1。再結合頻度:
* 原則: 減数分裂中の2つの遺伝子間の組換えの頻度は、それらの間の距離に直接比例します。 さらに離れた遺伝子があればあるほど、交差することによって分離される可能性が高くなります。
* 方法:
*問題の2つの遺伝子について、異なる対立遺伝子を持つ個人間の交差から子孫を分析します。
*組換え遺伝子型(両親とは異なる対立遺伝子の組み合わせ)がある子孫の割合を計算します。

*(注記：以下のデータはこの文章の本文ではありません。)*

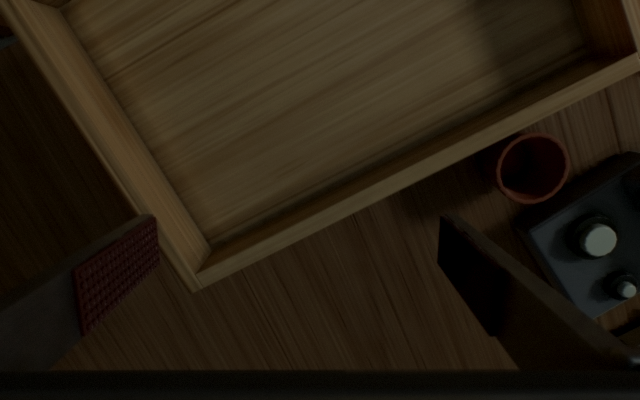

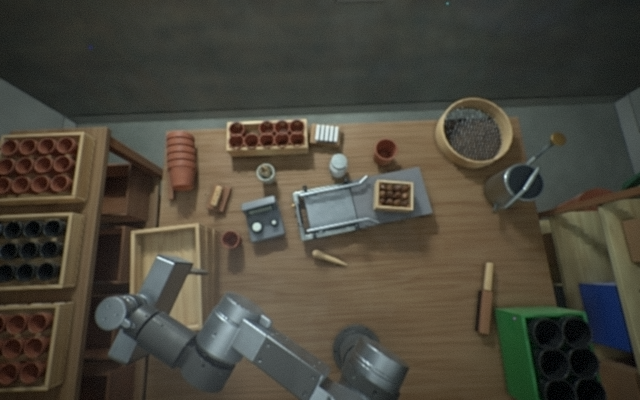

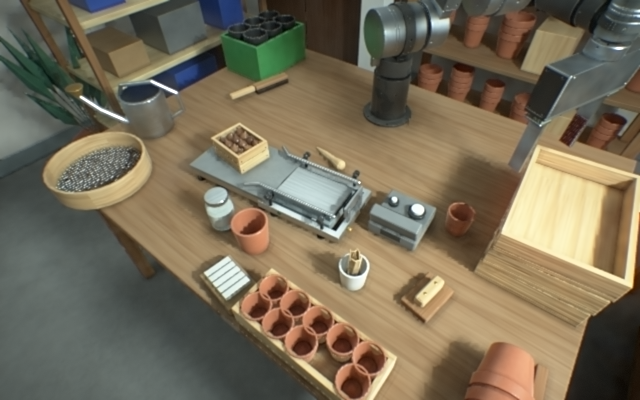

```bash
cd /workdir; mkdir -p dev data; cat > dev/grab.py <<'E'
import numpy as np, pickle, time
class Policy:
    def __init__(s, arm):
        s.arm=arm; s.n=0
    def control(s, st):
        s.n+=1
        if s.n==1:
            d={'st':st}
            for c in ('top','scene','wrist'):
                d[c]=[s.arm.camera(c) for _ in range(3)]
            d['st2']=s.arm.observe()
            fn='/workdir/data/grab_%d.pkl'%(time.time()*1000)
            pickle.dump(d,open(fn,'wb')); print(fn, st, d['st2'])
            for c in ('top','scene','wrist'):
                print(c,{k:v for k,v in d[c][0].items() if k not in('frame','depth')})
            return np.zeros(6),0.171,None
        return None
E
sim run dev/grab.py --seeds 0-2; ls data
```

*組換え頻度をマップユニット(センチモルガン、cm)に変換します。1cmは1%の組換え頻度を表します。
* 制限: この方法は、比較的近い(通常は50 cm未満)遺伝子にのみ有効です。
2。物理マッピング:
* 原則: この方法では、染色体上の遺伝子間の物理的距離を直接決定することが含まれます。
* メソッド:
* 制限フラグメント長多型(RFLP): DNA配列の違いを使用して、特定の遺伝子を追跡するために使用できるDNAフラグメントのユニークなパターンを作成します。
* DNAシーケンス: DNAの正確なヌクレオチド配列を決定し、遺伝子間の距離の正確な測定を可能にします。
* クローンマッピング: DNAの重複したクローン断片を使用して、染色体の物理マップを作成します。
* 利点: 組換え頻度よりも正確な測定値を提供し、遠く離れている遺伝子に使用できます。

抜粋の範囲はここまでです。